Six years seems like a blip in a city where New York minutes go by in seconds. But in the lifespan of a voluteer-run community space—that’s primary function is meeting the needs of its neighbors—it’s something to celebrate. So, the fact that Woodbine, which was founded in 2014, is not only surviving during a public health crisis, but expanding its network of support in Ridgewood, Queens is down right remarkable.
Much of its evolution has come in the form of mutual-aid programming. It currently operates a free fridge, runs a food pantry with Hungry Monk Rescue Truck, a local organization that focuses on homeless community outreach and food insecurity, and provides high-speed internet to low-income families in the general vicinity of its physical space on Woodward Avenue. These are just some of the ways its volunteers have pivoted their operation during the pandemic.

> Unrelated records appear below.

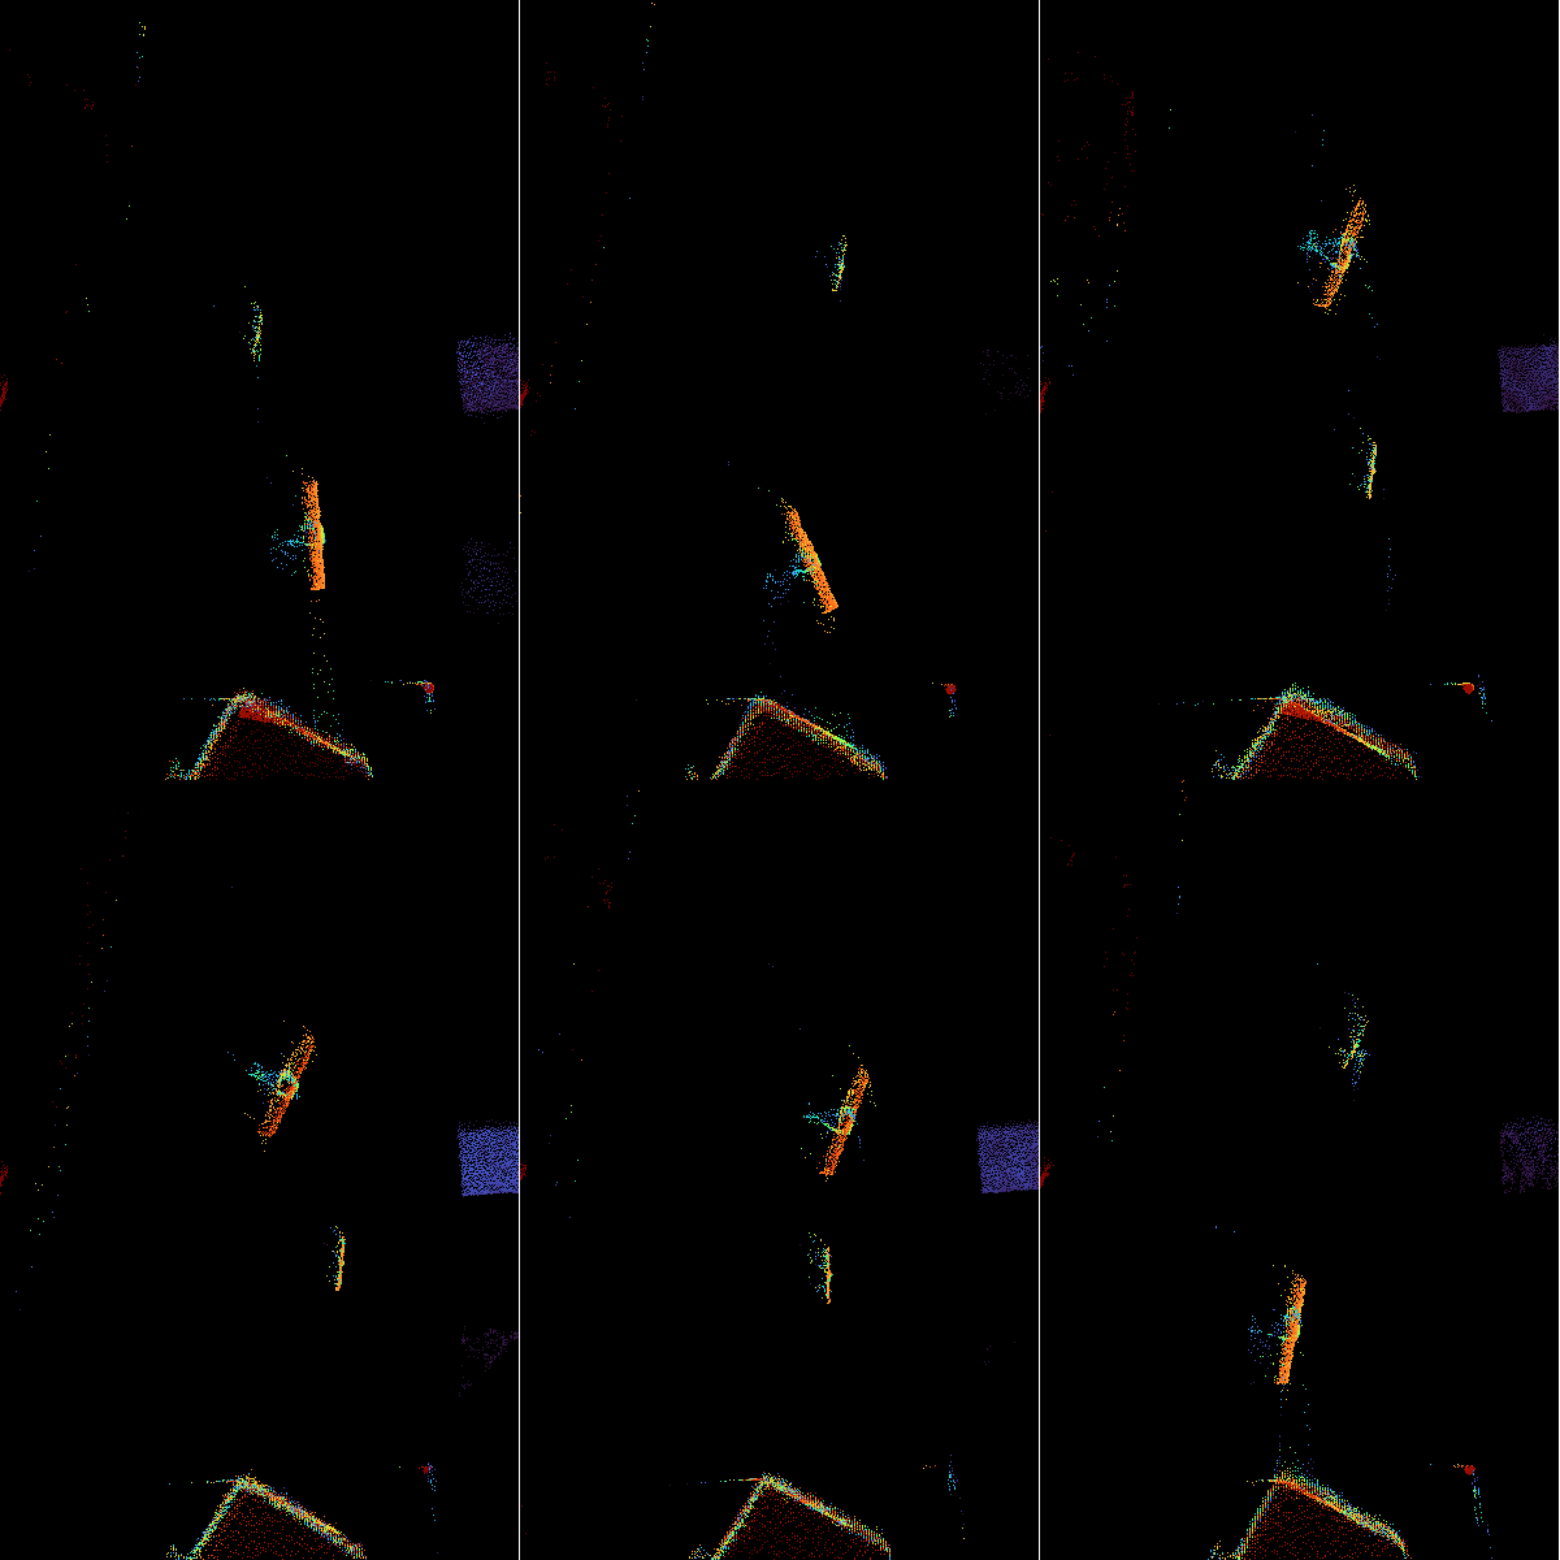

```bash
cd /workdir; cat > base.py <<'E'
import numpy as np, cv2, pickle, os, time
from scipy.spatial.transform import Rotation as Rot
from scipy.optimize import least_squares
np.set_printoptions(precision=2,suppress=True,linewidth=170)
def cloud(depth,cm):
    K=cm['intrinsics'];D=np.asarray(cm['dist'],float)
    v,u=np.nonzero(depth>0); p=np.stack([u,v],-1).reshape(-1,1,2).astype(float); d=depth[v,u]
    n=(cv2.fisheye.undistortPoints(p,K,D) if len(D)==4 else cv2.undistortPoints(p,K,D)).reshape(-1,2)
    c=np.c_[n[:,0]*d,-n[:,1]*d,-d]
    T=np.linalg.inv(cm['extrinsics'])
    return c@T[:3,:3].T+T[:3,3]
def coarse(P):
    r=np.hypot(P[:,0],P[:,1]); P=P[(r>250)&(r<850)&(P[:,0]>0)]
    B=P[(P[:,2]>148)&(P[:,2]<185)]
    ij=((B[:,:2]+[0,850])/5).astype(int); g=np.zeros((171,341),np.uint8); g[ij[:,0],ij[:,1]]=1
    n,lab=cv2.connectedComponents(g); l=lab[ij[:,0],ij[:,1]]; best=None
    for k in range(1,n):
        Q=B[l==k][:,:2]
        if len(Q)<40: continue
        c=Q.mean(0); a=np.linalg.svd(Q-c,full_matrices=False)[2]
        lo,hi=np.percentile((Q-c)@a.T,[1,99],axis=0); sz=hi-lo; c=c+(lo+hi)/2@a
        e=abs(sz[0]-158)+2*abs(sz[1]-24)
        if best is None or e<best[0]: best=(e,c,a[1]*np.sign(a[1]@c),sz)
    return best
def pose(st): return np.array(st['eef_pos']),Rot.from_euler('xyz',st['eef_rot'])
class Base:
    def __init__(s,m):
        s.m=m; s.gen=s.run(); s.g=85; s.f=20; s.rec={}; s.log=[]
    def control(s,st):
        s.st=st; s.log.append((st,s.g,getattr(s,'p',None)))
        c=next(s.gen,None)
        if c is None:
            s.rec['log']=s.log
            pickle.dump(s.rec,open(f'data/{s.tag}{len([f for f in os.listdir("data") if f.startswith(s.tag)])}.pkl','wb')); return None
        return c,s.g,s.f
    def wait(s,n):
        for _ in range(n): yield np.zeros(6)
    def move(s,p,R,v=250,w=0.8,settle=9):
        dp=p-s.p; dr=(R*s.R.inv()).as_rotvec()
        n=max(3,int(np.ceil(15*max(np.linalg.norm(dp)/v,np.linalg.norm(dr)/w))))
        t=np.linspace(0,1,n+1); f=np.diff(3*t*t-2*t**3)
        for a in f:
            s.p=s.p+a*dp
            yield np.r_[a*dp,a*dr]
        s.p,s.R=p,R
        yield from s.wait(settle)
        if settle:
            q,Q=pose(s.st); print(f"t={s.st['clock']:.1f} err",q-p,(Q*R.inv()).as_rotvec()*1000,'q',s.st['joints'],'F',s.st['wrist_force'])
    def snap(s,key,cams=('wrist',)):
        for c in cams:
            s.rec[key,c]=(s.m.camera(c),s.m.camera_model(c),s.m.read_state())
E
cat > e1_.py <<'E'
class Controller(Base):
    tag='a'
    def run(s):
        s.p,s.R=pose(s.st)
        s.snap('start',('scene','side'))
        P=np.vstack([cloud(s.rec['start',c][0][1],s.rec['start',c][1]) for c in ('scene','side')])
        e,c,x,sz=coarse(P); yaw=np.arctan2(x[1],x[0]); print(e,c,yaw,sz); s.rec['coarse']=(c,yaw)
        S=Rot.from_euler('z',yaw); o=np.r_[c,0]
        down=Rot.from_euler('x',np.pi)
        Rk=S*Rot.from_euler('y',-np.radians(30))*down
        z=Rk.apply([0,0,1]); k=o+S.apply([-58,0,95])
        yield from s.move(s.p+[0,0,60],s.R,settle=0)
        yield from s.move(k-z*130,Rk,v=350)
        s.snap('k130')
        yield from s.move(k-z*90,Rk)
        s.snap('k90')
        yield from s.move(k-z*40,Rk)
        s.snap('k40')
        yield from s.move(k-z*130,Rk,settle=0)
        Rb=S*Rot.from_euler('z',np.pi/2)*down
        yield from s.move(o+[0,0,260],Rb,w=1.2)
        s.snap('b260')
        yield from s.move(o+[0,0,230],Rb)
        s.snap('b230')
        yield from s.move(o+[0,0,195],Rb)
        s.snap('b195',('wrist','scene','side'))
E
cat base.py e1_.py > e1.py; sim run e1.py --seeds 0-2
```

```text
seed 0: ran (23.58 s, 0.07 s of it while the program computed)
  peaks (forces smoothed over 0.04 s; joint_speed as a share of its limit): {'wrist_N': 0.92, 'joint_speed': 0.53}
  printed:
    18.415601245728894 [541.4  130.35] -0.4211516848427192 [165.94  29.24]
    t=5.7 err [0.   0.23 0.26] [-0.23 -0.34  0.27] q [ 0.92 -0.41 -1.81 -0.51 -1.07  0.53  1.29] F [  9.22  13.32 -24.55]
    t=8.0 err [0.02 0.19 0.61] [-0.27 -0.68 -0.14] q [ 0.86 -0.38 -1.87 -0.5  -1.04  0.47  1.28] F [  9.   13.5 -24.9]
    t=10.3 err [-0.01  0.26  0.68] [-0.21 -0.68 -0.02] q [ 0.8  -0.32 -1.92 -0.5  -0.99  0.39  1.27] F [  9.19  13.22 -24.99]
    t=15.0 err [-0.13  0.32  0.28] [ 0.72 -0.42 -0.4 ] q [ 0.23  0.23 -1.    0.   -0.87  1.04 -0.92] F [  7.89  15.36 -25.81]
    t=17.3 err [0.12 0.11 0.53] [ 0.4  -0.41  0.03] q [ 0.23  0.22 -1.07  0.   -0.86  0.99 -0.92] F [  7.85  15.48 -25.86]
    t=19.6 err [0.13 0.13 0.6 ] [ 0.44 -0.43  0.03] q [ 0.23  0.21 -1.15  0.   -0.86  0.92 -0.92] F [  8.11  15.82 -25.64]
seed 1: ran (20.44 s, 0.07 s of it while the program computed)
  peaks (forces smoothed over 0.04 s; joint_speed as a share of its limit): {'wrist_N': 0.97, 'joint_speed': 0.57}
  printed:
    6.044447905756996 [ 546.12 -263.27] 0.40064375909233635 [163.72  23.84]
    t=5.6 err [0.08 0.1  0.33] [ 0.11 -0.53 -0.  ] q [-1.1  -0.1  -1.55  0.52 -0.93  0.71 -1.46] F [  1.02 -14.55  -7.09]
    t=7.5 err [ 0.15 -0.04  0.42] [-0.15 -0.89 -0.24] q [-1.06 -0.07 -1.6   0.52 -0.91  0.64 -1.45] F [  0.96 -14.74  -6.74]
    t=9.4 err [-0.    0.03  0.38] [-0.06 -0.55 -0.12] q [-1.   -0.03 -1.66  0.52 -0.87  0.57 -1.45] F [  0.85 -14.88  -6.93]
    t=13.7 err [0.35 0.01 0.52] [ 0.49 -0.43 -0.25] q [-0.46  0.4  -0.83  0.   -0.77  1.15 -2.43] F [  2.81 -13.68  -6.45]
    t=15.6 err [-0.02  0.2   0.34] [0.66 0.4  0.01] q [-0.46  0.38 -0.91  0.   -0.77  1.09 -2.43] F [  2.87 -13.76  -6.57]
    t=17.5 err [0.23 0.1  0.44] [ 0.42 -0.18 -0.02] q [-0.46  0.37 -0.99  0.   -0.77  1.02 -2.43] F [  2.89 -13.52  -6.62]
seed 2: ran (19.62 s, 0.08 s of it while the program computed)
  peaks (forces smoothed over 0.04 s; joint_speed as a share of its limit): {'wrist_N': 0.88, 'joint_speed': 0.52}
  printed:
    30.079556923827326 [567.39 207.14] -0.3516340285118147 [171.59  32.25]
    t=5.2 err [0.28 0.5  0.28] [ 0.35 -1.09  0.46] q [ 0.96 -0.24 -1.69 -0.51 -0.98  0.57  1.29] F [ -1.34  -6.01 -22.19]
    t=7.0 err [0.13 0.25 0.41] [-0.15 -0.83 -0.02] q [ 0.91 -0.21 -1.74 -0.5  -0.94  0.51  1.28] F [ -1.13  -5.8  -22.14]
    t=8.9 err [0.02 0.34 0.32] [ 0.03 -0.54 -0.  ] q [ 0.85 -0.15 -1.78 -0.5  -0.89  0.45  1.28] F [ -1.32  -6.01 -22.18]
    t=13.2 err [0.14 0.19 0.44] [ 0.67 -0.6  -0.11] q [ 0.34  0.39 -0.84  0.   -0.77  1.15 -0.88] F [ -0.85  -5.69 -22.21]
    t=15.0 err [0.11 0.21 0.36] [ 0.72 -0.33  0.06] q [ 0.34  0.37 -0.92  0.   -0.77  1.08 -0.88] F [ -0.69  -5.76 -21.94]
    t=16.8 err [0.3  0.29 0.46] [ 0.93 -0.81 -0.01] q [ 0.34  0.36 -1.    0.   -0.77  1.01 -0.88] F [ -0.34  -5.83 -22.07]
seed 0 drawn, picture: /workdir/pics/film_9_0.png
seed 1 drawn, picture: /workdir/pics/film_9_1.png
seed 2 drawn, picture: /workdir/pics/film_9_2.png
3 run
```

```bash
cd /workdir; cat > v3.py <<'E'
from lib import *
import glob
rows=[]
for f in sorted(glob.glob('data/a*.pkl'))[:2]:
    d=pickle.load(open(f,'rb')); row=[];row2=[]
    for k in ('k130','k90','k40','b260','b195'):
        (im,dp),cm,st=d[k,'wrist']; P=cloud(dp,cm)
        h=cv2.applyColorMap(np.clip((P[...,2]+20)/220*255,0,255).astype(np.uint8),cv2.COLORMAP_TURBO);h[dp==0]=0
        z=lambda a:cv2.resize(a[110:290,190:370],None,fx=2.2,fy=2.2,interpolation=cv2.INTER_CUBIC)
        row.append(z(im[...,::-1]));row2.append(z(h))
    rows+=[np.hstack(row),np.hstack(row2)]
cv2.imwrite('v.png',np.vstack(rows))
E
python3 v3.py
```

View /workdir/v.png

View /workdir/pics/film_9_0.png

To get a better understanding of the how Covid-19 has impacted their community and their work, we spoke to one of Woodbine’s co-founders and organizers, Matt Peterson, as part of our exploration into the future of mutual aid in New York City. Take a closer look at what we’ve uncovered by checking out this Q&A with Crown Heights Mutual Aid and learning more about how a similar group in Gowanus is offering more than free goods and groceries.
Ilana Novick: How have the needs of the community you serve changed over the course of the pandemic?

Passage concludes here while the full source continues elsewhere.